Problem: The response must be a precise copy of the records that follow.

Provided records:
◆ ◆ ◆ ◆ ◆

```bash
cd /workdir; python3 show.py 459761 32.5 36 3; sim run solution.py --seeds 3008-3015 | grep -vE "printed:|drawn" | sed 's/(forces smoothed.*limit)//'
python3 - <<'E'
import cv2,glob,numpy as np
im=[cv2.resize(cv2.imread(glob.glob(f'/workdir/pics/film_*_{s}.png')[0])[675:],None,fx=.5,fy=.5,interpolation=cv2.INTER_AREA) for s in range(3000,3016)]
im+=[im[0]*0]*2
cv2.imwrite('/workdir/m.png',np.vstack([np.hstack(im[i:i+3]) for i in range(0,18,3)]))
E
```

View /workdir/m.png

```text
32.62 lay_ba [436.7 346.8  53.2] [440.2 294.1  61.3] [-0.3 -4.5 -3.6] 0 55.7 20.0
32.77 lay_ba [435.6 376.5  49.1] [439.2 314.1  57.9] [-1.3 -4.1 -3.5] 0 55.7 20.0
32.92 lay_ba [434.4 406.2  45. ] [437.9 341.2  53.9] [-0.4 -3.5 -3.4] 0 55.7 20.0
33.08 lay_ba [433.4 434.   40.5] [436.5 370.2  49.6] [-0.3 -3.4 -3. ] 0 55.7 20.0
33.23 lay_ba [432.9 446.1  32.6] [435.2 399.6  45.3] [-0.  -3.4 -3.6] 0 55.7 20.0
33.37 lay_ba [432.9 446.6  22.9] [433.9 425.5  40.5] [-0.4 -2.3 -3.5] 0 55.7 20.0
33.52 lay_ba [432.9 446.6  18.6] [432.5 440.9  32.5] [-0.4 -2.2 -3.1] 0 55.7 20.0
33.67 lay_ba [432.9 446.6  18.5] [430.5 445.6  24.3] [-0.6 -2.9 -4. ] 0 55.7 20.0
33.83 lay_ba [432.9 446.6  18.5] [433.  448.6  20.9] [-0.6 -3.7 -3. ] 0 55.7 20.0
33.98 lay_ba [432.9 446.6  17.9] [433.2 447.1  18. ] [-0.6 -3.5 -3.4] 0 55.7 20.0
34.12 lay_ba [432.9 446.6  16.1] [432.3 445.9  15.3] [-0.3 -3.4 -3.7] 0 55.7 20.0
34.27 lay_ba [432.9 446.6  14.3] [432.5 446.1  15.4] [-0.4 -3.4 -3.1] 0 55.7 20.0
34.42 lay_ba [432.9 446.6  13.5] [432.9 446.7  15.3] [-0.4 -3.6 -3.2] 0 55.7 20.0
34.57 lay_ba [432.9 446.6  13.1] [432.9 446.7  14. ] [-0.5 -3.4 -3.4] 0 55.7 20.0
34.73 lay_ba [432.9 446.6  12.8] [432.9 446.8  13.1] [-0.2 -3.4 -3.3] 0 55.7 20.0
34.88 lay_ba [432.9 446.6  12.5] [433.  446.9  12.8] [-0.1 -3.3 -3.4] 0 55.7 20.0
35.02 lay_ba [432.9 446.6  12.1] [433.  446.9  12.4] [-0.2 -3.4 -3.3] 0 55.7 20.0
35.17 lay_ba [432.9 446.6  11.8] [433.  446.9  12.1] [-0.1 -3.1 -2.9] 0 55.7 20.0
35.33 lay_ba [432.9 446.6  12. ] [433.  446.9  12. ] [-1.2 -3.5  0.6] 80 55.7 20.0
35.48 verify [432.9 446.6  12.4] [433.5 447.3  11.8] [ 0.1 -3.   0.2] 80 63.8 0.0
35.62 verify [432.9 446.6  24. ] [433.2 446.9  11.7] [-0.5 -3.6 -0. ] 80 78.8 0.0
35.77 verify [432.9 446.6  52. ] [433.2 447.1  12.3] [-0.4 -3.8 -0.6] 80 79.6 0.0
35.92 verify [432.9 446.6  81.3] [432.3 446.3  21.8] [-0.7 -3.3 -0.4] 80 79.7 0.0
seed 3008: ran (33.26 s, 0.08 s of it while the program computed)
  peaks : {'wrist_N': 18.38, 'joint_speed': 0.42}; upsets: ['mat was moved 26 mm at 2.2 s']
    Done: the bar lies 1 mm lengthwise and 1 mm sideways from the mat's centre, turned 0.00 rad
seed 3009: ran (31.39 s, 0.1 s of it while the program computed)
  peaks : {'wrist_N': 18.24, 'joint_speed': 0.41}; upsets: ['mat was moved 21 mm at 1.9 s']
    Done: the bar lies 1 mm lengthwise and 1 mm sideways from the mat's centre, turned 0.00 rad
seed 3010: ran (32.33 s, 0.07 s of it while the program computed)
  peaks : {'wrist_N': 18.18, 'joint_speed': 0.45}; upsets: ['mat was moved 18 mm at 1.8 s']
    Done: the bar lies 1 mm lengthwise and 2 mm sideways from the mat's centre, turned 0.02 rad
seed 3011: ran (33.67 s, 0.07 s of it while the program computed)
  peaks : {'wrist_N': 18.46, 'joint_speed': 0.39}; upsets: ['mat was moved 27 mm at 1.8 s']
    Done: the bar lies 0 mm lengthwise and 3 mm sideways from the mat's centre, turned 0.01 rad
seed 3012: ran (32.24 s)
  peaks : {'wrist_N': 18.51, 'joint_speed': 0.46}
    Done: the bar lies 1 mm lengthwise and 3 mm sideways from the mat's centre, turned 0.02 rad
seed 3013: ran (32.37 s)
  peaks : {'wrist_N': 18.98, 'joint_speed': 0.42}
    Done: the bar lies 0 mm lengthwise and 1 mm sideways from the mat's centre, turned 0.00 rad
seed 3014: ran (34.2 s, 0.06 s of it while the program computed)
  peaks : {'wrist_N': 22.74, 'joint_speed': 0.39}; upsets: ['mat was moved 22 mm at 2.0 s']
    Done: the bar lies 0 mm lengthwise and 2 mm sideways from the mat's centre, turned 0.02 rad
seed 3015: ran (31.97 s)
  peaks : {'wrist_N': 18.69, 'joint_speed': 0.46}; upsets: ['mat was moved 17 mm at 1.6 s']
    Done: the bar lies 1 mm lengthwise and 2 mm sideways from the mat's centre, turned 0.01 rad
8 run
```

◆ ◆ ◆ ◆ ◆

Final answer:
```bash
cd /workdir; python3 show.py 459761 32.5 36 3; sim run solution.py --seeds 3008-3015 | grep -vE "printed:|drawn" | sed 's/(forces smoothed.*limit)//'
python3 - <<'E'
import cv2,glob,numpy as np
im=[cv2.resize(cv2.imread(glob.glob(f'/workdir/pics/film_*_{s}.png')[0])[675:],None,fx=.5,fy=.5,interpolation=cv2.INTER_AREA) for s in range(3000,3016)]
im+=[im[0]*0]*2
cv2.imwrite('/workdir/m.png',np.vstack([np.hstack(im[i:i+3]) for i in range(0,18,3)]))
E
```

View /workdir/m.png

```text
32.62 lay_ba [436.7 346.8  53.2] [440.2 294.1  61.3] [-0.3 -4.5 -3.6] 0 55.7 20.0
32.77 lay_ba [435.6 376.5  49.1] [439.2 314.1  57.9] [-1.3 -4.1 -3.5] 0 55.7 20.0
32.92 lay_ba [434.4 406.2  45. ] [437.9 341.2  53.9] [-0.4 -3.5 -3.4] 0 55.7 20.0
33.08 lay_ba [433.4 434.   40.5] [436.5 370.2  49.6] [-0.3 -3.4 -3. ] 0 55.7 20.0
33.23 lay_ba [432.9 446.1  32.6] [435.2 399.6  45.3] [-0.  -3.4 -3.6] 0 55.7 20.0
33.37 lay_ba [432.9 446.6  22.9] [433.9 425.5  40.5] [-0.4 -2.3 -3.5] 0 55.7 20.0
33.52 lay_ba [432.9 446.6  18.6] [432.5 440.9  32.5] [-0.4 -2.2 -3.1] 0 55.7 20.0
33.67 lay_ba [432.9 446.6  18.5] [430.5 445.6  24.3] [-0.6 -2.9 -4. ] 0 55.7 20.0
33.83 lay_ba [432.9 446.6  18.5] [433.  448.6  20.9] [-0.6 -3.7 -3. ] 0 55.7 20.0
33.98 lay_ba [432.9 446.6  17.9] [433.2 447.1  18. ] [-0.6 -3.5 -3.4] 0 55.7 20.0
34.12 lay_ba [432.9 446.6  16.1] [432.3 445.9  15.3] [-0.3 -3.4 -3.7] 0 55.7 20.0
34.27 lay_ba [432.9 446.6  14.3] [432.5 446.1  15.4] [-0.4 -3.4 -3.1] 0 55.7 20.0
34.42 lay_ba [432.9 446.6  13.5] [432.9 446.7  15.3] [-0.4 -3.6 -3.2] 0 55.7 20.0
34.57 lay_ba [432.9 446.6  13.1] [432.9 446.7  14. ] [-0.5 -3.4 -3.4] 0 55.7 20.0
34.73 lay_ba [432.9 446.6  12.8] [432.9 446.8  13.1] [-0.2 -3.4 -3.3] 0 55.7 20.0
34.88 lay_ba [432.9 446.6  12.5] [433.  446.9  12.8] [-0.1 -3.3 -3.4] 0 55.7 20.0
35.02 lay_ba [432.9 446.6  12.1] [433.  446.9  12.4] [-0.2 -3.4 -3.3] 0 55.7 20.0
35.17 lay_ba [432.9 446.6  11.8] [433.  446.9  12.1] [-0.1 -3.1 -2.9] 0 55.7 20.0
35.33 lay_ba [432.9 446.6  12. ] [433.  446.9  12. ] [-1.2 -3.5  0.6] 80 55.7 20.0
35.48 verify [432.9 446.6  12.4] [433.5 447.3  11.8] [ 0.1 -3.   0.2] 80 63.8 0.0
35.62 verify [432.9 446.6  24. ] [433.2 446.9  11.7] [-0.5 -3.6 -0. ] 80 78.8 0.0
35.77 verify [432.9 446.6  52. ] [433.2 447.1  12.3] [-0.4 -3.8 -0.6] 80 79.6 0.0
35.92 verify [432.9 446.6  81.3] [432.3 446.3  21.8] [-0.7 -3.3 -0.4] 80 79.7 0.0
seed 3008: ran (33.26 s, 0.08 s of it while the program computed)
  peaks : {'wrist_N': 18.38, 'joint_speed': 0.42}; upsets: ['mat was moved 26 mm at 2.2 s']
    Done: the bar lies 1 mm lengthwise and 1 mm sideways from the mat's centre, turned 0.00 rad
seed 3009: ran (31.39 s, 0.1 s of it while the program computed)
  peaks : {'wrist_N': 18.24, 'joint_speed': 0.41}; upsets: ['mat was moved 21 mm at 1.9 s']
    Done: the bar lies 1 mm lengthwise and 1 mm sideways from the mat's centre, turned 0.00 rad
seed 3010: ran (32.33 s, 0.07 s of it while the program computed)
  peaks : {'wrist_N': 18.18, 'joint_speed': 0.45}; upsets: ['mat was moved 18 mm at 1.8 s']
    Done: the bar lies 1 mm lengthwise and 2 mm sideways from the mat's centre, turned 0.02 rad
seed 3011: ran (33.67 s, 0.07 s of it while the program computed)
  peaks : {'wrist_N': 18.46, 'joint_speed': 0.39}; upsets: ['mat was moved 27 mm at 1.8 s']
    Done: the bar lies 0 mm lengthwise and 3 mm sideways from the mat's centre, turned 0.01 rad
seed 3012: ran (32.24 s)
  peaks : {'wrist_N': 18.51, 'joint_speed': 0.46}
    Done: the bar lies 1 mm lengthwise and 3 mm sideways from the mat's centre, turned 0.02 rad
seed 3013: ran (32.37 s)
  peaks : {'wrist_N': 18.98, 'joint_speed': 0.42}
    Done: the bar lies 0 mm lengthwise and 1 mm sideways from the mat's centre, turned 0.00 rad
seed 3014: ran (34.2 s, 0.06 s of it while the program computed)
  peaks : {'wrist_N': 22.74, 'joint_speed': 0.39}; upsets: ['mat was moved 22 mm at 2.0 s']
    Done: the bar lies 0 mm lengthwise and 2 mm sideways from the mat's centre, turned 0.02 rad
seed 3015: ran (31.97 s)
  peaks : {'wrist_N': 18.69, 'joint_speed': 0.46}; upsets: ['mat was moved 17 mm at 1.6 s']
    Done: the bar lies 1 mm lengthwise and 2 mm sideways from the mat's centre, turned 0.01 rad
8 run
```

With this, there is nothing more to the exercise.